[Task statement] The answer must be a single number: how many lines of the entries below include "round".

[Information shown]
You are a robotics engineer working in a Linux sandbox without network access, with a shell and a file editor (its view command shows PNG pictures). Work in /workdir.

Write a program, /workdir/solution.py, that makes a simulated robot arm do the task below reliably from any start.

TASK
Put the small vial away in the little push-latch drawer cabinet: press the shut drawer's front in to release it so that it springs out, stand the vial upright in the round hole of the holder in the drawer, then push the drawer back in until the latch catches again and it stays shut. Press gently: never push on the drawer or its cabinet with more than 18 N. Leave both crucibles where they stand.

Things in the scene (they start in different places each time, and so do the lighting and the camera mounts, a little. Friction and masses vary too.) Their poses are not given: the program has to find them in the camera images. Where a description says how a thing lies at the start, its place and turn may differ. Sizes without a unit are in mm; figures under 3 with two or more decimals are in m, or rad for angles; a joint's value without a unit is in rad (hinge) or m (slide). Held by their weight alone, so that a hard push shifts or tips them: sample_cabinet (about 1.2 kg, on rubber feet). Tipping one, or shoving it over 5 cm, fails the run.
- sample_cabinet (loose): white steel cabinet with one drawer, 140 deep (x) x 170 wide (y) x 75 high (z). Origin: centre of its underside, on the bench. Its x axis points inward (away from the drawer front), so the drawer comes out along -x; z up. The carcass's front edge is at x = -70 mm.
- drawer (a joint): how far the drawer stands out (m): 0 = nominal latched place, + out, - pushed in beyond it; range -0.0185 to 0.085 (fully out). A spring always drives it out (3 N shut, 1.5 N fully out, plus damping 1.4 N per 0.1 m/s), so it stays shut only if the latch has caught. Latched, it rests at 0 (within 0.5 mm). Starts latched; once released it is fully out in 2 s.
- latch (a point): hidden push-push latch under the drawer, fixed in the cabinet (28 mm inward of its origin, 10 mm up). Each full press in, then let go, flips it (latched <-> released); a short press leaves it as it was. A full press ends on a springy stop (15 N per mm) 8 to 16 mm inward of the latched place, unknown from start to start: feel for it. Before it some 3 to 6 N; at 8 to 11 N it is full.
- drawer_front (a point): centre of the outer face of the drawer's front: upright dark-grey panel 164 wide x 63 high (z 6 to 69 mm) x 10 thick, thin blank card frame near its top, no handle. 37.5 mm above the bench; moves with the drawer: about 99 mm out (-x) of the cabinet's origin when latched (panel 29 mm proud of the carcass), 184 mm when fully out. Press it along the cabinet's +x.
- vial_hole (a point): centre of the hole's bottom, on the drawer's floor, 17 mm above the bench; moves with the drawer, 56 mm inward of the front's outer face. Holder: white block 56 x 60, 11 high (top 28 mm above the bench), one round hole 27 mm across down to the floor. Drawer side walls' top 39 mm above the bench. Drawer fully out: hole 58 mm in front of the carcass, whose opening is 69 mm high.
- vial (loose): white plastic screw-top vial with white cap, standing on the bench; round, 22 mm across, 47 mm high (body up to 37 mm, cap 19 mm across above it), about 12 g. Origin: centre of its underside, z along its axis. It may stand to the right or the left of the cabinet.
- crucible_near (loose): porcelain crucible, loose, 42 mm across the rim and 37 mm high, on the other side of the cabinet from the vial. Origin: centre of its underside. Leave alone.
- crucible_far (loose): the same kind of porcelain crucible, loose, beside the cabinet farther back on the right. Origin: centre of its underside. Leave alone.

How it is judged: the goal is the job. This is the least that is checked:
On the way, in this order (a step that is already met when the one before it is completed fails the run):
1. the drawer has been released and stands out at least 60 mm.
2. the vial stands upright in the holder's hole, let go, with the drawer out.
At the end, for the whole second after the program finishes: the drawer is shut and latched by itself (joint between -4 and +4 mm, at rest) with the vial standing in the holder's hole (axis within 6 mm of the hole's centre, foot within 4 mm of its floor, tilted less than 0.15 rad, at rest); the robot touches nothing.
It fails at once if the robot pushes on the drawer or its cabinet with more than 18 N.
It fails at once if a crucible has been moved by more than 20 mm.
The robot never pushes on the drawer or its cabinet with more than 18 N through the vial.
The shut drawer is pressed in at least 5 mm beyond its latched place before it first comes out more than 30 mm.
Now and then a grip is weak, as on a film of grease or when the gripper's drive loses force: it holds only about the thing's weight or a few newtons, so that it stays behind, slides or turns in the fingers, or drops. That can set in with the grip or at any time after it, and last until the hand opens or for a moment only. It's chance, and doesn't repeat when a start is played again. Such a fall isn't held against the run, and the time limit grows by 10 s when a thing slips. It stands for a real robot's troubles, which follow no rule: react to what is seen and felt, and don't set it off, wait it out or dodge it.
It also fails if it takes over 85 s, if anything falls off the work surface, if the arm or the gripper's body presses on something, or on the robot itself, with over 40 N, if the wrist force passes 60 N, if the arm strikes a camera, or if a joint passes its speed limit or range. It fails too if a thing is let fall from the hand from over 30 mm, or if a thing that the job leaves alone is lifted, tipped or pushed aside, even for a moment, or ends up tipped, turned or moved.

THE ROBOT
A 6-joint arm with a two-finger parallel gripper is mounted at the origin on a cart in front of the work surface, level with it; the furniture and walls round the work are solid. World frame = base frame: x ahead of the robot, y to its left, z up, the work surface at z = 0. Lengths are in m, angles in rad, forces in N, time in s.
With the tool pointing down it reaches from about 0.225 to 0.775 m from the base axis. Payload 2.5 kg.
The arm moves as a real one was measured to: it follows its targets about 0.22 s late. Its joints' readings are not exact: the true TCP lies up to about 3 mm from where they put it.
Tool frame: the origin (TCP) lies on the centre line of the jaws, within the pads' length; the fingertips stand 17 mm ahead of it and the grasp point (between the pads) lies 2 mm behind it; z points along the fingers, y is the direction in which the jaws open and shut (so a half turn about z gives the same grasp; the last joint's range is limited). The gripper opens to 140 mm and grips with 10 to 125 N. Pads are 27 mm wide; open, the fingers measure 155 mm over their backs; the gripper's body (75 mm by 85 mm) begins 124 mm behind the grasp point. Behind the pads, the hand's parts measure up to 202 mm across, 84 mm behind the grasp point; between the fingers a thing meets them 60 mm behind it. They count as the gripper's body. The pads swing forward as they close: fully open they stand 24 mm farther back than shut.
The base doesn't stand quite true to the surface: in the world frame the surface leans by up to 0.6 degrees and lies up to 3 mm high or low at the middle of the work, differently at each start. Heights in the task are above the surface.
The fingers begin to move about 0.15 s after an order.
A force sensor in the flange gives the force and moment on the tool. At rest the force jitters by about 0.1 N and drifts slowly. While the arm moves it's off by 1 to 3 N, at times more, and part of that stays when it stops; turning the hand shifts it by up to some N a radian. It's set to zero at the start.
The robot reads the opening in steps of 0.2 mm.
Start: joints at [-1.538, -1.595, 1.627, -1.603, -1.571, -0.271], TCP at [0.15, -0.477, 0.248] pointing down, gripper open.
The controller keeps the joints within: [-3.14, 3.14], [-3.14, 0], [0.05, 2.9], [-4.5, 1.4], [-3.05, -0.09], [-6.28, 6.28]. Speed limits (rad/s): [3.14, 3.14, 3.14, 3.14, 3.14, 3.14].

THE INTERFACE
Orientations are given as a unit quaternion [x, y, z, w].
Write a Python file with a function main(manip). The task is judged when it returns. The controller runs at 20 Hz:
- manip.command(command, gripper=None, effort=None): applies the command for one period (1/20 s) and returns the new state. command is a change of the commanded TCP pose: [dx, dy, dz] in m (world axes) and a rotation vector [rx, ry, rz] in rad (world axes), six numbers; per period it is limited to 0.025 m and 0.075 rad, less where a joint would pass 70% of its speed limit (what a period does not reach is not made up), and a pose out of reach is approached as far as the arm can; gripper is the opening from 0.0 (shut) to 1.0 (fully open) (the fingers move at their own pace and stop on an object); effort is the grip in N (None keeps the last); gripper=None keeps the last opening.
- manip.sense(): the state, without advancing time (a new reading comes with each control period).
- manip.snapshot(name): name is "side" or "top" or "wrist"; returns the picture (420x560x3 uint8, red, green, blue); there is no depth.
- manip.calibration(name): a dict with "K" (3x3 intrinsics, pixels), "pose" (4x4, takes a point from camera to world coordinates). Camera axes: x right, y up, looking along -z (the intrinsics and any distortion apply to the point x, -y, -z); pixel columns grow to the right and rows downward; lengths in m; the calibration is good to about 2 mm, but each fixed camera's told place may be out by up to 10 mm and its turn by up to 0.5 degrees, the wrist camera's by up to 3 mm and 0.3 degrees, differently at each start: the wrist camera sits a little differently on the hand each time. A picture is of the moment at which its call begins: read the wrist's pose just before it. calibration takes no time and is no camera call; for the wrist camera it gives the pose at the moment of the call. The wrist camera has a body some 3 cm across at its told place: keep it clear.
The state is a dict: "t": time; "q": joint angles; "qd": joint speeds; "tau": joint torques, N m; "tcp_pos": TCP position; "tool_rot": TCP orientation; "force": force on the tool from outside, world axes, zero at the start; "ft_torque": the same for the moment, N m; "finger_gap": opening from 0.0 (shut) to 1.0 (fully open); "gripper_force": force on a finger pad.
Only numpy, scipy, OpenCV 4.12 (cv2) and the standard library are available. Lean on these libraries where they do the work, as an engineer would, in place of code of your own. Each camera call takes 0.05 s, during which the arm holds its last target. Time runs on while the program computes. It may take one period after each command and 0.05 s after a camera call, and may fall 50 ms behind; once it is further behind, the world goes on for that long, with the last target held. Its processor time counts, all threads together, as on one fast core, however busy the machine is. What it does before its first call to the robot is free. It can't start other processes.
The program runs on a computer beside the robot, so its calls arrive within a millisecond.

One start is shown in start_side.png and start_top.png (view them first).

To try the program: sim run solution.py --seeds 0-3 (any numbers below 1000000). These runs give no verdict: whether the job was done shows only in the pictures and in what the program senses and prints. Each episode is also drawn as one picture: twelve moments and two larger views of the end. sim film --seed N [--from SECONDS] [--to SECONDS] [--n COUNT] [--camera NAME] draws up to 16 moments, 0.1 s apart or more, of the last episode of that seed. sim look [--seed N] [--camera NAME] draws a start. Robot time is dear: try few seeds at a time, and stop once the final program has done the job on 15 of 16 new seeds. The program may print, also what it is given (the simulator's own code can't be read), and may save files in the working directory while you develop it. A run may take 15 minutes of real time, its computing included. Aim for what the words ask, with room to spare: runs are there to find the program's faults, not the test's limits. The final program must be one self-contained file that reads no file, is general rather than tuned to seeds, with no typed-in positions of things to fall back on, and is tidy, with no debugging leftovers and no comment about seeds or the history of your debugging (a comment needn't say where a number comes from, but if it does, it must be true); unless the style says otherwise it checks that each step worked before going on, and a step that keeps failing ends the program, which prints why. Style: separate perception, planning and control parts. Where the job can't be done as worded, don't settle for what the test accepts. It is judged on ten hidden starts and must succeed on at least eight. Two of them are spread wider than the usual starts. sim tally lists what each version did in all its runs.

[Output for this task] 4